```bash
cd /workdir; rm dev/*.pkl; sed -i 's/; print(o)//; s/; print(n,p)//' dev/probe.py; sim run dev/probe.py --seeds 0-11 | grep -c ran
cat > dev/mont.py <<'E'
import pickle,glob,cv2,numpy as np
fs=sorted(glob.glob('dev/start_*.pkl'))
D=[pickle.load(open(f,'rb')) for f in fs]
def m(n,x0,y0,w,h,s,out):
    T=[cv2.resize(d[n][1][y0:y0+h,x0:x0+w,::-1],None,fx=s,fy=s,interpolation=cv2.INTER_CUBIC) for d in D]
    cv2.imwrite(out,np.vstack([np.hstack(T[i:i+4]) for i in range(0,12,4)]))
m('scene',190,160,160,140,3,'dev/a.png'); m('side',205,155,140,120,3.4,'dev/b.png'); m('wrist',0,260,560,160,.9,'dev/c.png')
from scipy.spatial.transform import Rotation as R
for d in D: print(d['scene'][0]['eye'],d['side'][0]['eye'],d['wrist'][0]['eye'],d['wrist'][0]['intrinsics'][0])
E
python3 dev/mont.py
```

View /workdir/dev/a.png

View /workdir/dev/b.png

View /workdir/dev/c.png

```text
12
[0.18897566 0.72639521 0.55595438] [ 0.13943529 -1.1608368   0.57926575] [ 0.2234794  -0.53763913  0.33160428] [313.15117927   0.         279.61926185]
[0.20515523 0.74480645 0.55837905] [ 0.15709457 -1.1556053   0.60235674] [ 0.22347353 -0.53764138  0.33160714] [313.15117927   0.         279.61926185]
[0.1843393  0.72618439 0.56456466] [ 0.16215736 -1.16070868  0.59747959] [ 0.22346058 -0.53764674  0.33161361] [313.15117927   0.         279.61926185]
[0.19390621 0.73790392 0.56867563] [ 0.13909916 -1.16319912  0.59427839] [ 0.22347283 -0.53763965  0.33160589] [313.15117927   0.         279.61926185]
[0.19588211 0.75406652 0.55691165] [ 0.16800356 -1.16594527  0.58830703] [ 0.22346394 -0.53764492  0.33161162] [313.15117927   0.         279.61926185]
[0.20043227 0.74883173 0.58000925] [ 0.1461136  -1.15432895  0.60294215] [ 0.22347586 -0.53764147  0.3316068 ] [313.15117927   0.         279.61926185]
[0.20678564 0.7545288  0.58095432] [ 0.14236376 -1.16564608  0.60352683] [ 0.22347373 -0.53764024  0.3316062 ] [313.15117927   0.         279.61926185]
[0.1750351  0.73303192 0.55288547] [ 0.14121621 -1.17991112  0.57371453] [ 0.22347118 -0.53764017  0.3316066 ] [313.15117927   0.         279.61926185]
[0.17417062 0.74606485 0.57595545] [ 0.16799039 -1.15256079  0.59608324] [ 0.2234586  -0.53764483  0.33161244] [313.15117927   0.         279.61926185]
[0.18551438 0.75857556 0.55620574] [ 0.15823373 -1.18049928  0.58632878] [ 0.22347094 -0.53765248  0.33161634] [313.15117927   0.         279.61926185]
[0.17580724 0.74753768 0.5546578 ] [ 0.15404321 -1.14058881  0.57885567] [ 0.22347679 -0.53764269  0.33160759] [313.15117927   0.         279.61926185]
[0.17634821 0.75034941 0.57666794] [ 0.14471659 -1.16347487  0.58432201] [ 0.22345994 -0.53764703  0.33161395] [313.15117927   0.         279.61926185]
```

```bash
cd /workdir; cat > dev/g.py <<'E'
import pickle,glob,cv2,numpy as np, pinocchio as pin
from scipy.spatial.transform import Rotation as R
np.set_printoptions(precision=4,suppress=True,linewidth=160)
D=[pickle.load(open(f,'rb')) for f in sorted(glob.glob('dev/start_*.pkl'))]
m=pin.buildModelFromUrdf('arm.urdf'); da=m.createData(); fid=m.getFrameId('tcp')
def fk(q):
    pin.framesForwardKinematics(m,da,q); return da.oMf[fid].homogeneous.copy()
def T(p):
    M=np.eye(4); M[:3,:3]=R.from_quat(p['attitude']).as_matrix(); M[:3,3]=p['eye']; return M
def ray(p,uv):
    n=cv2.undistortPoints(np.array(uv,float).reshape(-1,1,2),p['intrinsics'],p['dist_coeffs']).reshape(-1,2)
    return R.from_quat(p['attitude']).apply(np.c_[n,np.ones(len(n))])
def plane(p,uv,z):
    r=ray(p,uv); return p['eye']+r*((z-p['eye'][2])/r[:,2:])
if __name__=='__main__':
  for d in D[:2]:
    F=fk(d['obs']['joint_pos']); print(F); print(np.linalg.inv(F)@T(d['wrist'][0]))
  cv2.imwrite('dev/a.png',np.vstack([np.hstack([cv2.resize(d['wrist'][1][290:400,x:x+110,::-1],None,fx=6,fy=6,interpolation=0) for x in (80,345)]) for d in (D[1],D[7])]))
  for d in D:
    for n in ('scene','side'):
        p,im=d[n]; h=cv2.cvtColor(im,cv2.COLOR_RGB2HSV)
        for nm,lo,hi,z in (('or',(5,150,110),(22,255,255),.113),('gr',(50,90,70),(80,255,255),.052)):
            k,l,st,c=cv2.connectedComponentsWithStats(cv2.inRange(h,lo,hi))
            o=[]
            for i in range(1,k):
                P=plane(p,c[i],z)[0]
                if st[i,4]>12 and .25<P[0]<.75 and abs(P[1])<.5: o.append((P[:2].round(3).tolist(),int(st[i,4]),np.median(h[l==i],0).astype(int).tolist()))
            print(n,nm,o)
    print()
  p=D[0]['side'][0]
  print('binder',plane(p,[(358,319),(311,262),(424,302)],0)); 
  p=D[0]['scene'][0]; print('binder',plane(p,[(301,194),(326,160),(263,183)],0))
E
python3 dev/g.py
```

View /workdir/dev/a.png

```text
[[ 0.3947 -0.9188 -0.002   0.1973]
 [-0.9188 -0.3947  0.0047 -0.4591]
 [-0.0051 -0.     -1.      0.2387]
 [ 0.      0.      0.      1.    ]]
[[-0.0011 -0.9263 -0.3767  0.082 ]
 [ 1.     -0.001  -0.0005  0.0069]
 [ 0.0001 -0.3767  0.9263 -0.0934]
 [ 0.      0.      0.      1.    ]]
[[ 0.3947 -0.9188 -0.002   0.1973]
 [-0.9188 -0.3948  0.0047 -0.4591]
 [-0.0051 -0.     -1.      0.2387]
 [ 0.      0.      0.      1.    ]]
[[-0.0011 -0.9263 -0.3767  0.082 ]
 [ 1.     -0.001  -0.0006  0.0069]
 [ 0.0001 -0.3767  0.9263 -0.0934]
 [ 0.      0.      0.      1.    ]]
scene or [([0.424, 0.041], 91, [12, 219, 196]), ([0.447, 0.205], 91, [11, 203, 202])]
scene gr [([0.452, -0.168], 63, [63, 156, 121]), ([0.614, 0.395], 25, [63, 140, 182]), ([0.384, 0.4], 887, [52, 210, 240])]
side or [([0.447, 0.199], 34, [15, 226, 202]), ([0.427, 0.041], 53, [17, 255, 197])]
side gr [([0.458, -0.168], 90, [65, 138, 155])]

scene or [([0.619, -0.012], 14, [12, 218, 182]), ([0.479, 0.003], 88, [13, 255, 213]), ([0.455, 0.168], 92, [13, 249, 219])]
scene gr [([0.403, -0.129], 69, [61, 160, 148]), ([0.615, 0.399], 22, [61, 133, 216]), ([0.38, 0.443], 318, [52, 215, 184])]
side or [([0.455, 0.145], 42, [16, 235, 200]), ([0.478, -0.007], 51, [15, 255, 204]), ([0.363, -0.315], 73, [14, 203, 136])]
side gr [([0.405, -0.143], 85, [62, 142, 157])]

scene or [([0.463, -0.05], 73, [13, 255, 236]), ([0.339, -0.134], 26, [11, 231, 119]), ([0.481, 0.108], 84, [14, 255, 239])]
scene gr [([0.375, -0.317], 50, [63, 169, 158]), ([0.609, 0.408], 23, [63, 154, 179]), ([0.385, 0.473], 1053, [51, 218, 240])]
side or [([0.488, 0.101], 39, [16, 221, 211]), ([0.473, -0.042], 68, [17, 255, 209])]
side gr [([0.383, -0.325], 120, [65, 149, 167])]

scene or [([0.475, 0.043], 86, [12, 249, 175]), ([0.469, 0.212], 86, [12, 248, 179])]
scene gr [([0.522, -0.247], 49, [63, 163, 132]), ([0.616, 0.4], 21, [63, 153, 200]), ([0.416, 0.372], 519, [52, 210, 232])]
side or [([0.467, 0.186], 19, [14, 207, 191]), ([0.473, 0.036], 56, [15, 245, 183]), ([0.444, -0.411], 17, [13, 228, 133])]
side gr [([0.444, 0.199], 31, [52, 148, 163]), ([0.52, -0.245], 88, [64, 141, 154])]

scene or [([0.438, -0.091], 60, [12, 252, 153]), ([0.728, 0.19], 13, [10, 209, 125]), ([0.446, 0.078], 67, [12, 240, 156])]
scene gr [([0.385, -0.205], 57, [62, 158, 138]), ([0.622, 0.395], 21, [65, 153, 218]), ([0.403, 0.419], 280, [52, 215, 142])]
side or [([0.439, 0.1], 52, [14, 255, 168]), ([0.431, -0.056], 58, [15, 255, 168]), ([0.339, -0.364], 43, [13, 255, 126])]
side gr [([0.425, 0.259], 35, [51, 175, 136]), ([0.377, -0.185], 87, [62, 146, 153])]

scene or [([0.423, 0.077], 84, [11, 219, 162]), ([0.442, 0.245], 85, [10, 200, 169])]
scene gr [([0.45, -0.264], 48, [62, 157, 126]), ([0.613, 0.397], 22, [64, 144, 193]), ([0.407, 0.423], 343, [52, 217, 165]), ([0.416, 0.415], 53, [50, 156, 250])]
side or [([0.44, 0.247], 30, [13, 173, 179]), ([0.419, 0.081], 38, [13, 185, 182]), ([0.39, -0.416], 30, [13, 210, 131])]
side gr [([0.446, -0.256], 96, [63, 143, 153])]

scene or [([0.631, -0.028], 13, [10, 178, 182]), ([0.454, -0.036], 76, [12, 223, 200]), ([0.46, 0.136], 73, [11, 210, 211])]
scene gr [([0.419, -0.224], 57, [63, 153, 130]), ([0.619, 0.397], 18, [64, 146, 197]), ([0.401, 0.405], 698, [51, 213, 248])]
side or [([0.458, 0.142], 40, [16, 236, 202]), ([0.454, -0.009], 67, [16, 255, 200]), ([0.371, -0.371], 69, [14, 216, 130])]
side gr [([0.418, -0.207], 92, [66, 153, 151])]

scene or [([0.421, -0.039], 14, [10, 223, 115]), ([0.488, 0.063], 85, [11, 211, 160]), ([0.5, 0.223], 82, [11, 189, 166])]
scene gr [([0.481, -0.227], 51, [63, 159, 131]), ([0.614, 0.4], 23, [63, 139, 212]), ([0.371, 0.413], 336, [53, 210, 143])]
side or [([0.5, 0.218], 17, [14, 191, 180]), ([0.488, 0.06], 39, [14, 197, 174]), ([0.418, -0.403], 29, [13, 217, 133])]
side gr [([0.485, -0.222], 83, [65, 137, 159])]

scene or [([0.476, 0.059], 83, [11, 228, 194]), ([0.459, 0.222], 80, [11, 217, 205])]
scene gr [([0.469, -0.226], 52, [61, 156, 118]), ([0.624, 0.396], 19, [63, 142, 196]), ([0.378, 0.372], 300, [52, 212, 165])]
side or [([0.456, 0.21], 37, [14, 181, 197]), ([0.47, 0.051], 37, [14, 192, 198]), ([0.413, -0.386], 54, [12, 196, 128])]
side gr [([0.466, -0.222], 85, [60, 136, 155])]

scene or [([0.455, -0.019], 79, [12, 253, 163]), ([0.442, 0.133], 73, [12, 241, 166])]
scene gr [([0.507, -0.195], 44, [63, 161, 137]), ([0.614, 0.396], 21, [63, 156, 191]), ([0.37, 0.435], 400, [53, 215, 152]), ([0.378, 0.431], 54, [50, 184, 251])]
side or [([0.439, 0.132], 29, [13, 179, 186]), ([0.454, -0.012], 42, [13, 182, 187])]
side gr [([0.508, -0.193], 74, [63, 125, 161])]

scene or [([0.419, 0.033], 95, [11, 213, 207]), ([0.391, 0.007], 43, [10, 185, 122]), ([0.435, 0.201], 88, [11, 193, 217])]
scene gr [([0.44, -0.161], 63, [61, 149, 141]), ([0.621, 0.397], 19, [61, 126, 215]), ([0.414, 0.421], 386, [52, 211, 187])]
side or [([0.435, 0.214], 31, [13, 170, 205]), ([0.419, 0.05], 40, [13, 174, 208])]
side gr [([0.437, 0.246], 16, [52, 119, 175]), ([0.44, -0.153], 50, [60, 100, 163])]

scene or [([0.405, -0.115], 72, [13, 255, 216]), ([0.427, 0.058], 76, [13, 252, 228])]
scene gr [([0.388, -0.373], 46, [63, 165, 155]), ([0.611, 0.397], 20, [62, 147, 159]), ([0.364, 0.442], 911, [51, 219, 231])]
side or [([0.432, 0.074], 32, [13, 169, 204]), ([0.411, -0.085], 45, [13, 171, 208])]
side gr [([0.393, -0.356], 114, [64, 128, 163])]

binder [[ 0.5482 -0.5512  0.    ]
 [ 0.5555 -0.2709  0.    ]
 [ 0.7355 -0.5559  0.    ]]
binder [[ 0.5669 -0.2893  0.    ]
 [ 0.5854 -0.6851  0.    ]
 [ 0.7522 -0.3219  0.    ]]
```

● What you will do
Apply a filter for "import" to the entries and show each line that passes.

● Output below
import pickle,glob,cv2,numpy as np
from scipy.spatial.transform import Rotation as R
import pickle,glob,cv2,numpy as np, pinocchio as pin
from scipy.spatial.transform import Rotation as R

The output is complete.